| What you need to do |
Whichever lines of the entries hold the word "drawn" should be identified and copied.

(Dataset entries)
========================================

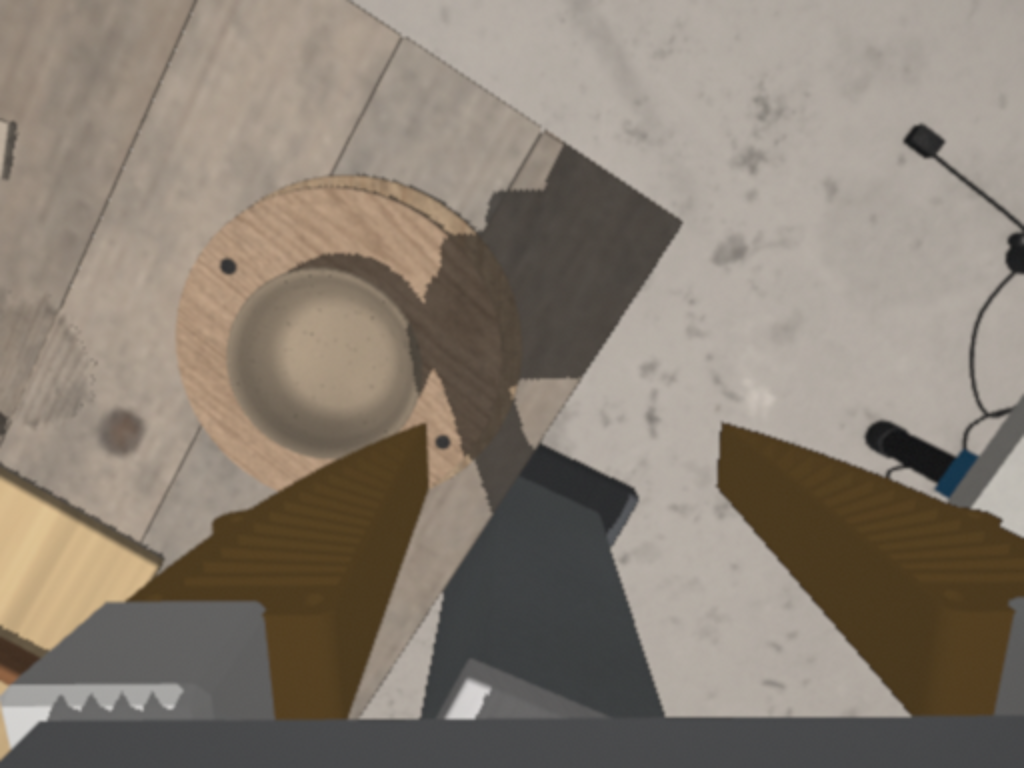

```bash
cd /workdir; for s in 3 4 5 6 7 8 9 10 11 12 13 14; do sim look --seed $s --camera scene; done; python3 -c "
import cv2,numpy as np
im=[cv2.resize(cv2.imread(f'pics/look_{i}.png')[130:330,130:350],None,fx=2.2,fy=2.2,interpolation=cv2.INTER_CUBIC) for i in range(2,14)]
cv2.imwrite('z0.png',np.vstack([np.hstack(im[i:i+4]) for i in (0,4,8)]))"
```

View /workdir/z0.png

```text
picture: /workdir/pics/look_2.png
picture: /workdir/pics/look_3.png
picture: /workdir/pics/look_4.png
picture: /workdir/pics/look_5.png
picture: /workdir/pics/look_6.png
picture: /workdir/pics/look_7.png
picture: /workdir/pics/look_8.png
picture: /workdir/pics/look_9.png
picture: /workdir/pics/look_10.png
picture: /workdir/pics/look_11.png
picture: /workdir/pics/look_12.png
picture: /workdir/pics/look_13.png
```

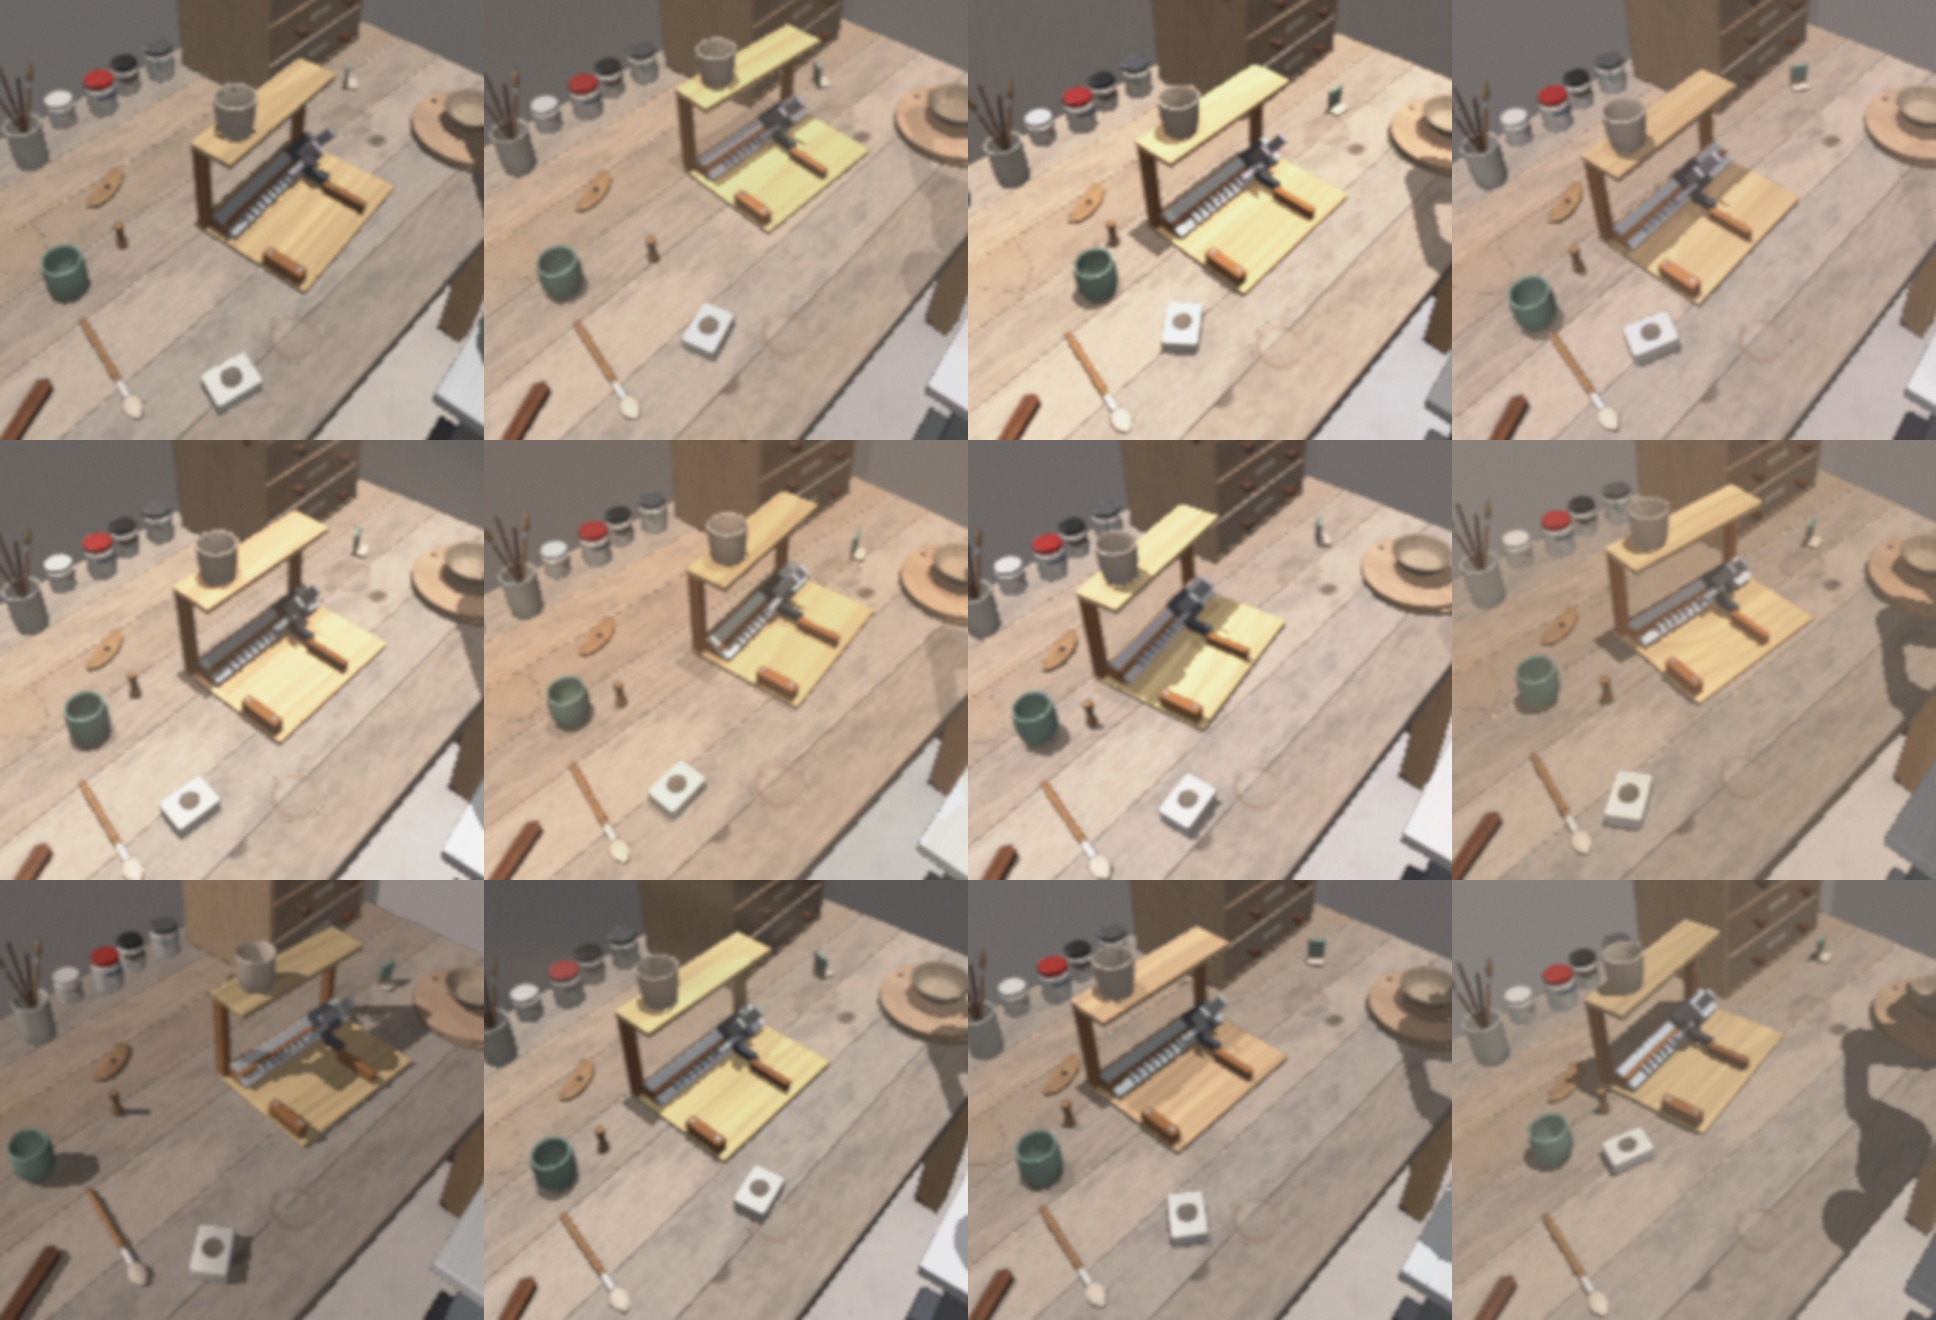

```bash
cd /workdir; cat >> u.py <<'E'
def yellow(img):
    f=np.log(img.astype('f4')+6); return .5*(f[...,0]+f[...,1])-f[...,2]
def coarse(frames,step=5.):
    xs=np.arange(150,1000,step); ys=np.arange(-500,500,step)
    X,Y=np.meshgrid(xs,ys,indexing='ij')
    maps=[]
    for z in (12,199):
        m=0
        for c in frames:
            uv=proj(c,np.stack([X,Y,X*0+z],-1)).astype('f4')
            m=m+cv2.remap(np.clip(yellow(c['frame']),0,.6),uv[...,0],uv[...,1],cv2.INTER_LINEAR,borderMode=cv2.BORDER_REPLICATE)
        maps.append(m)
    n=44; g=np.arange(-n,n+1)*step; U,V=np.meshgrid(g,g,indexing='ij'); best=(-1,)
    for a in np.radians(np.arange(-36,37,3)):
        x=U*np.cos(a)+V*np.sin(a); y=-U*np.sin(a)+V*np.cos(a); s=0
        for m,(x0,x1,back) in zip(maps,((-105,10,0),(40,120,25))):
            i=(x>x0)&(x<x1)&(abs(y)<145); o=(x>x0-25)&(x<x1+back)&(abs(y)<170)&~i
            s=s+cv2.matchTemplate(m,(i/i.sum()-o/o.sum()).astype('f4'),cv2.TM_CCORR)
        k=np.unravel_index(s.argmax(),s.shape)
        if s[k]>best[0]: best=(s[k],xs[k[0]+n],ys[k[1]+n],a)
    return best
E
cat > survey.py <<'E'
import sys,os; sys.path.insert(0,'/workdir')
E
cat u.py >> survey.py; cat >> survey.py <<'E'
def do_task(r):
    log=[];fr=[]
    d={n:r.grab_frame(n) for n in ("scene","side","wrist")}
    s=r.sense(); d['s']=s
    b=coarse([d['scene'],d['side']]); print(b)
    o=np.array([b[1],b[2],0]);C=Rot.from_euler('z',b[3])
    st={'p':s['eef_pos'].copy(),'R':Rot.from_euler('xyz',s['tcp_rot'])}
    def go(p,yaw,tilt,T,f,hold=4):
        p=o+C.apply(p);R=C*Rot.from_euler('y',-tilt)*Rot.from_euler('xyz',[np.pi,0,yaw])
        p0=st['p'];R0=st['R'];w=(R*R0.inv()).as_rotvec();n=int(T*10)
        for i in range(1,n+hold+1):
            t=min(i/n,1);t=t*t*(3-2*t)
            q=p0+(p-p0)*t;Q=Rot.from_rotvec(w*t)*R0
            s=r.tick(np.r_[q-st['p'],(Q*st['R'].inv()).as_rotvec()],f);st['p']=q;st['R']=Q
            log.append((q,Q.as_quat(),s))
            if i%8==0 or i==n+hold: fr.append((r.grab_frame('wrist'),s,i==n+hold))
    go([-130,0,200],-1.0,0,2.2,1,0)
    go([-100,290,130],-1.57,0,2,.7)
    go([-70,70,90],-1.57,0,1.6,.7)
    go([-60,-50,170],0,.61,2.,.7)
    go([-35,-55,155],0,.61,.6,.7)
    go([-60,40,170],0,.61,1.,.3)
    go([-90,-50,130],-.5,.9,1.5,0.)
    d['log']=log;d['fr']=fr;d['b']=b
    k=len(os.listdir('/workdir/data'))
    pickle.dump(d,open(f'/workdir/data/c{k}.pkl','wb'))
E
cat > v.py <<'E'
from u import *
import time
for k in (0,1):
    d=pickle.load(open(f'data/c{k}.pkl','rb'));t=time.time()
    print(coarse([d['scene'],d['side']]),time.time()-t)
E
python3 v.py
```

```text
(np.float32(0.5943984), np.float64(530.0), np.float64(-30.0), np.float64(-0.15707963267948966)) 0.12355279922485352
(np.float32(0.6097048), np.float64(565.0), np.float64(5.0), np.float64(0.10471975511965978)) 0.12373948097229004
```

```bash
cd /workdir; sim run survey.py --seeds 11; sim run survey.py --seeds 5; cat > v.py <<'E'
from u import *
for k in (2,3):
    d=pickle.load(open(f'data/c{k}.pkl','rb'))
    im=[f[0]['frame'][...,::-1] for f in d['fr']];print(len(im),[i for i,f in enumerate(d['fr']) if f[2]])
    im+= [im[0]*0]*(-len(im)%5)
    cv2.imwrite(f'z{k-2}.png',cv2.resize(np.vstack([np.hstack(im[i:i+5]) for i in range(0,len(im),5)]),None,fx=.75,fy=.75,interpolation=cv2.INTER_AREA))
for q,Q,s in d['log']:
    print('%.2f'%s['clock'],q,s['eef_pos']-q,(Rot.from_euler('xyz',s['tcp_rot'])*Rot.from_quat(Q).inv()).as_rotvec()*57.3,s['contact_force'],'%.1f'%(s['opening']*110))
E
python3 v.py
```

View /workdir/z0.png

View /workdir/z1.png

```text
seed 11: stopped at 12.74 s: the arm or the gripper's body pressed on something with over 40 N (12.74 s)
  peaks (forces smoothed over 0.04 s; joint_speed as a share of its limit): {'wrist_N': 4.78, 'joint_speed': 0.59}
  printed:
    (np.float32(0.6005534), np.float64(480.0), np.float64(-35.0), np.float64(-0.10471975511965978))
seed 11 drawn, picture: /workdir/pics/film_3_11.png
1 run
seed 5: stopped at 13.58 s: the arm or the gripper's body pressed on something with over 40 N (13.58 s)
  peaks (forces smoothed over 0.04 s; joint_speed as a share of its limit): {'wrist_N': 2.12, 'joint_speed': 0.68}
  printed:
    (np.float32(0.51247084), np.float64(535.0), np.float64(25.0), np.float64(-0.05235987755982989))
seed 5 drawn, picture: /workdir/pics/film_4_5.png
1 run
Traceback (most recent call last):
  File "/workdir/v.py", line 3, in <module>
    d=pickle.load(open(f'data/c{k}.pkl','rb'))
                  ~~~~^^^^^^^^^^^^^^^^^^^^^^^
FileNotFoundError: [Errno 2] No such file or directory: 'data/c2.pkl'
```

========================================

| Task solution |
seed 11 drawn, picture: /workdir/pics/film_3_11.png
seed 5 drawn, picture: /workdir/pics/film_4_5.png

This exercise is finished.